The problem has been that for a long time I've just been checking into a main branch in Git and publishing that on every check-in. That's caused me some down time over the years. Maybe with these small projects it doesn't matter, but I like to keep these up (especially this blog) so I wanted to make a change that would address it.
First thing I did was create a branch in Git for working on the project. I thought about doing Pull Requests but since I'm the only dev on most of these, it felt a little to over-complicated. So instead I have a branch I call 'next' that I do active development into:
I've set up an Action to automatically build and deploy the project on every build. If you're curious how to do this in GitHub Actions, see my blog post about it.

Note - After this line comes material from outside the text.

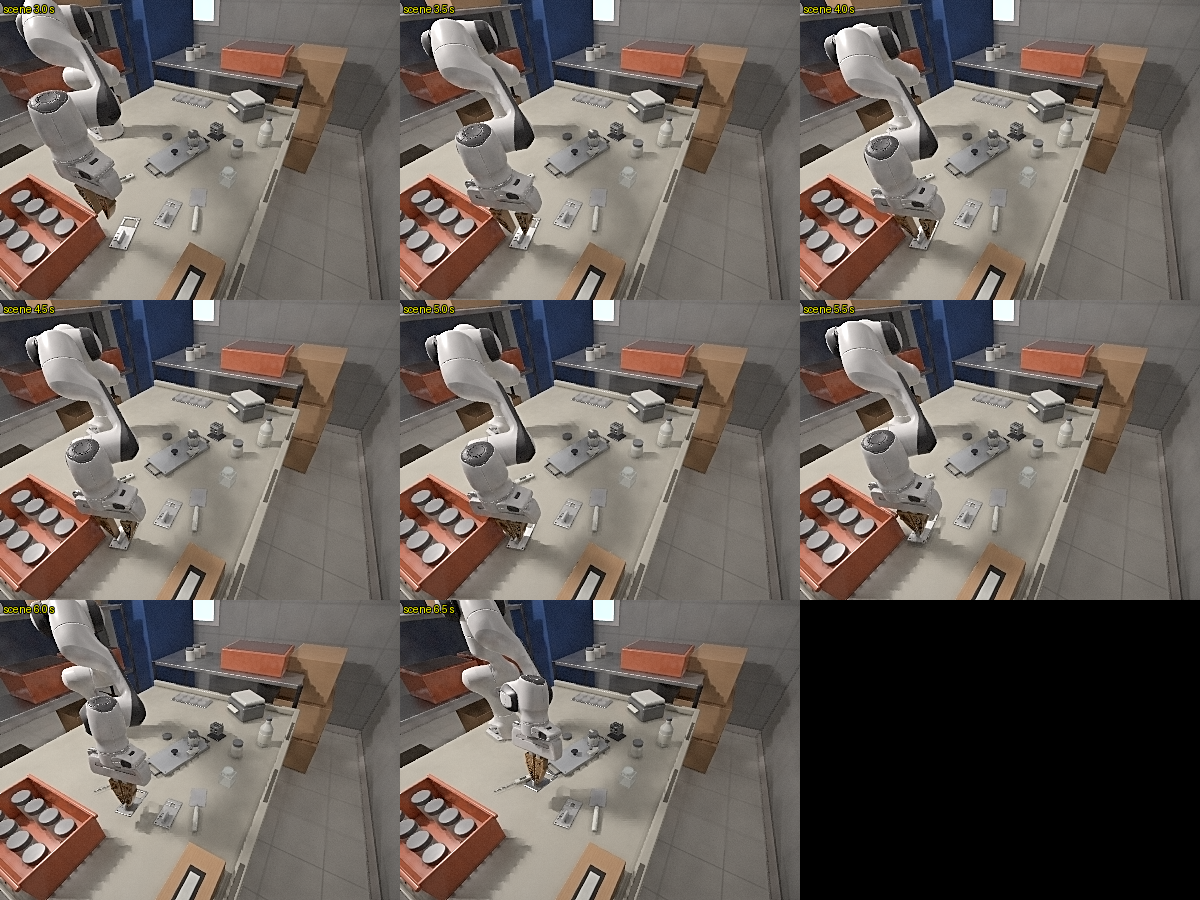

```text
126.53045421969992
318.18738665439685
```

The difference here is that on every 'Next' deployment I'm building a 'next' container. If we look in Azure container registry, we can see that there are tags for latest (my released version) and next (my test version):
With that in place, let's look at slots. Azure slots are a way to have multiple versions of your site running at once. One reason for this is what we're using it for. You can have a separate versions for testing, development, etc. Another common reason is to support A/B testing. It allows you to swap slots instantly (to prevent downtime) for those different scenarios. Let's see what it looks like.

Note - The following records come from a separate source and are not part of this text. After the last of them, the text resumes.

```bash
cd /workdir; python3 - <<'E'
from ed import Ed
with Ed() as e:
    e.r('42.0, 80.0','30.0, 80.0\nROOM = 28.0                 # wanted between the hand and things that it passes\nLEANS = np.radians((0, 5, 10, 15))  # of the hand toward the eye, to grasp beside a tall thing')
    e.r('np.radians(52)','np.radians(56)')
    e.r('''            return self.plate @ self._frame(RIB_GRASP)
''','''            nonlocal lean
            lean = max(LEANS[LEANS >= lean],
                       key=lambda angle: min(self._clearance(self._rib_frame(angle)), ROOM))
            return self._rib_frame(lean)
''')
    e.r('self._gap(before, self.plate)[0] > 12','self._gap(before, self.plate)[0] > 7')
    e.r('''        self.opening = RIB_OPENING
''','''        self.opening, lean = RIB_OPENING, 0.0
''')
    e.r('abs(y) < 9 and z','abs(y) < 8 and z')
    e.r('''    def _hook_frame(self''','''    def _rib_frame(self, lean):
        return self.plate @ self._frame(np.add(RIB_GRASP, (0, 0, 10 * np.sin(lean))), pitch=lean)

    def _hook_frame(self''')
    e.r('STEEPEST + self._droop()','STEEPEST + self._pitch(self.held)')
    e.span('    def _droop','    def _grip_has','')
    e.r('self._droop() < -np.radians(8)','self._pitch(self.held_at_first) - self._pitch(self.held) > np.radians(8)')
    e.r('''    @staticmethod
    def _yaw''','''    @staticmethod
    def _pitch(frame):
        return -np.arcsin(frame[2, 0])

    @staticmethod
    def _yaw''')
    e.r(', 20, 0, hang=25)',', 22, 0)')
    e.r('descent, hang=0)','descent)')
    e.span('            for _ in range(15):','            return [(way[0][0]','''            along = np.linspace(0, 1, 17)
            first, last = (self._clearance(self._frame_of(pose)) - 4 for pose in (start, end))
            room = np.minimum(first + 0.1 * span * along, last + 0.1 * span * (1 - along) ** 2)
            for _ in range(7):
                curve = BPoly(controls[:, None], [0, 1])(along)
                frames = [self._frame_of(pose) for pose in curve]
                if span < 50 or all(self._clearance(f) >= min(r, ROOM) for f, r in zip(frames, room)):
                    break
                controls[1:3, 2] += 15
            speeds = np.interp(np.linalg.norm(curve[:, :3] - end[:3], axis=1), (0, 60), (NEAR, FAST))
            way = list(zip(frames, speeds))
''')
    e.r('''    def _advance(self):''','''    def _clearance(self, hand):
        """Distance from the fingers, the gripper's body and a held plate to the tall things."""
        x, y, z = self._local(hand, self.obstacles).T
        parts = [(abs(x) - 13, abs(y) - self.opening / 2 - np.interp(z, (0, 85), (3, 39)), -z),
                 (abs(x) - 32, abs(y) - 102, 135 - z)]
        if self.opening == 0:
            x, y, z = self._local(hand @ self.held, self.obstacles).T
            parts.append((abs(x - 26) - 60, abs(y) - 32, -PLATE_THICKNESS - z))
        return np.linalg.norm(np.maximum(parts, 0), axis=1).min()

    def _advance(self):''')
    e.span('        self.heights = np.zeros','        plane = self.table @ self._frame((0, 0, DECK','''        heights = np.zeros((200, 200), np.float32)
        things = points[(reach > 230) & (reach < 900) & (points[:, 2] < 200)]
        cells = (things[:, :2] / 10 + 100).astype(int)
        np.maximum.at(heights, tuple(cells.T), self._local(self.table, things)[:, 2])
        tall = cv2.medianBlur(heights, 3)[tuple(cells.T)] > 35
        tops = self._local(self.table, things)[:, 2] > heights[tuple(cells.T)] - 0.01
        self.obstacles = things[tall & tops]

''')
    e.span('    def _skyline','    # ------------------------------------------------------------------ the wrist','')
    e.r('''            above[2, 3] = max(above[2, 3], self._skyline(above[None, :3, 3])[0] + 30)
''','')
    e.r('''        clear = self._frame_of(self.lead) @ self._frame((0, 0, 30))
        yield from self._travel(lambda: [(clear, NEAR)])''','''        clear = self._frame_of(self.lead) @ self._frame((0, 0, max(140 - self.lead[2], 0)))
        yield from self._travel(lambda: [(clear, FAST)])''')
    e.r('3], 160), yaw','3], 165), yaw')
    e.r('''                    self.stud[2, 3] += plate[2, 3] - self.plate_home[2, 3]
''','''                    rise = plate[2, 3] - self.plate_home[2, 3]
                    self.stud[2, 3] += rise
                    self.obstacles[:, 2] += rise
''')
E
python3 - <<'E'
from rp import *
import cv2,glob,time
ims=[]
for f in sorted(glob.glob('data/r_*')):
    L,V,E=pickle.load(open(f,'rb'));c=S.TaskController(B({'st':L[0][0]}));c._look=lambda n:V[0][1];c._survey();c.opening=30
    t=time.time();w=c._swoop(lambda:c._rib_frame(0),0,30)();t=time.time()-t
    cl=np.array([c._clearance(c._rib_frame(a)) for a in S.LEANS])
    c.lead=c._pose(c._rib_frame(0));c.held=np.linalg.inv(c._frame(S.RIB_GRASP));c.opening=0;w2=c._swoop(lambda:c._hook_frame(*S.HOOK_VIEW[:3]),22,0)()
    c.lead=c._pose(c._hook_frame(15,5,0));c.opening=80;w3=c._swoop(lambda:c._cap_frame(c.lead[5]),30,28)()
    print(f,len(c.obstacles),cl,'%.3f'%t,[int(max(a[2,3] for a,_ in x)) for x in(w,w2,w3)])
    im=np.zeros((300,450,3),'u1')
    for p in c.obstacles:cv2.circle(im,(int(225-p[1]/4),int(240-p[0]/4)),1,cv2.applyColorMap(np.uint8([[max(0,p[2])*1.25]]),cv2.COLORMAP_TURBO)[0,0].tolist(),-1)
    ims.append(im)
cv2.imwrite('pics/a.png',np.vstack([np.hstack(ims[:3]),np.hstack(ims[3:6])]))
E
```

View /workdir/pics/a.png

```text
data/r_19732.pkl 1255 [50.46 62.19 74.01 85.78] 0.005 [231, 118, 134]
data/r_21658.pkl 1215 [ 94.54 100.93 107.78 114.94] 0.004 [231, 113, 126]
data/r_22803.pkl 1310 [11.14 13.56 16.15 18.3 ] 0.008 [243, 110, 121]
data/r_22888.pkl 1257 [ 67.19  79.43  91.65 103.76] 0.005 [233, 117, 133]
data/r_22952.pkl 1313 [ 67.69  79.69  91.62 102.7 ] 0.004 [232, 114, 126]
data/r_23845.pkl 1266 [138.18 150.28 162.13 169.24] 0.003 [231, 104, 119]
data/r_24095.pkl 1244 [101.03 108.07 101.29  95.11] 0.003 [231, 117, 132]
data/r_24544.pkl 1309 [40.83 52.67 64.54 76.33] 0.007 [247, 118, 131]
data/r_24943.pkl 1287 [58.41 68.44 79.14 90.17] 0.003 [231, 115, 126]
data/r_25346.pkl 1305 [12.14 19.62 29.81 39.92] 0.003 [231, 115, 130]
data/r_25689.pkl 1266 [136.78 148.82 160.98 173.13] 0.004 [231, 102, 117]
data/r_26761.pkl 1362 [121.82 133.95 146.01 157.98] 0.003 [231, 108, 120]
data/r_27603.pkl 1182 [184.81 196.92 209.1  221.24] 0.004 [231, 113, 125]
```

In the App Service for this blog, there is an item for 'Deployment Slots':
Opening this you may get the dreaded 'You're not paying enough for this project' notification:
But if you're on a Standard (or better), you'll be greeted by this page:
Note that your main site is already running as the first 'slot'. It's your 'production' slot and 100% of the traffic is going to it. You can add a new slot and this will make a copy of your project, but it's a completely separate (but related) App Service.
Note: you can use this whether you're using containers or not. Just in this example I'm using container deployment
Let's create a new slot. Click on the 'Add Slot' button:
Enter a name for the slot and Click Add (you can clone the settings from the original site if you are using settings). Each slot gets it's own App Service so separate settings and configuration.
The name of the slot becomes a new AzureWebSites.net address so you can view it directly using that domain. For my use, I use the 'sitename.azurewebsites.net' address as my testing address.
Azure Web Slots Free
Once you have a slot configured, it'll look like this:
While, in my case, I'm always leaving the traffic to the main site at 100%, you could also use it to do A/B testing by having two versions of the site running and sharing the traffic to test how well the sites compare.
Now that I have the slot, I just configure it to use my testing (or next) container:
This image is doing a lot of heavy lifting. Note on the top-right that this is showing that it is an App Service Slot. So while it is an App Service it it's own right, it's related to the main App Service.
By looking at the container settings, I'm setting the container to use a 'next' tag so that this is the test version of this blog. I can view it and be sure that I didn't break anything. Now I'm ready to push this to the live version.
To do this, I go back into GitHub and create a Pull Request:
Once I merge the changes from my 'next' branch to 'main', the GitHub actions take over and create a new 'latest' version of my container.
You can see my actions and source code for this blog if you're curious how it works:
Is this something like what you're already doing in real production environments?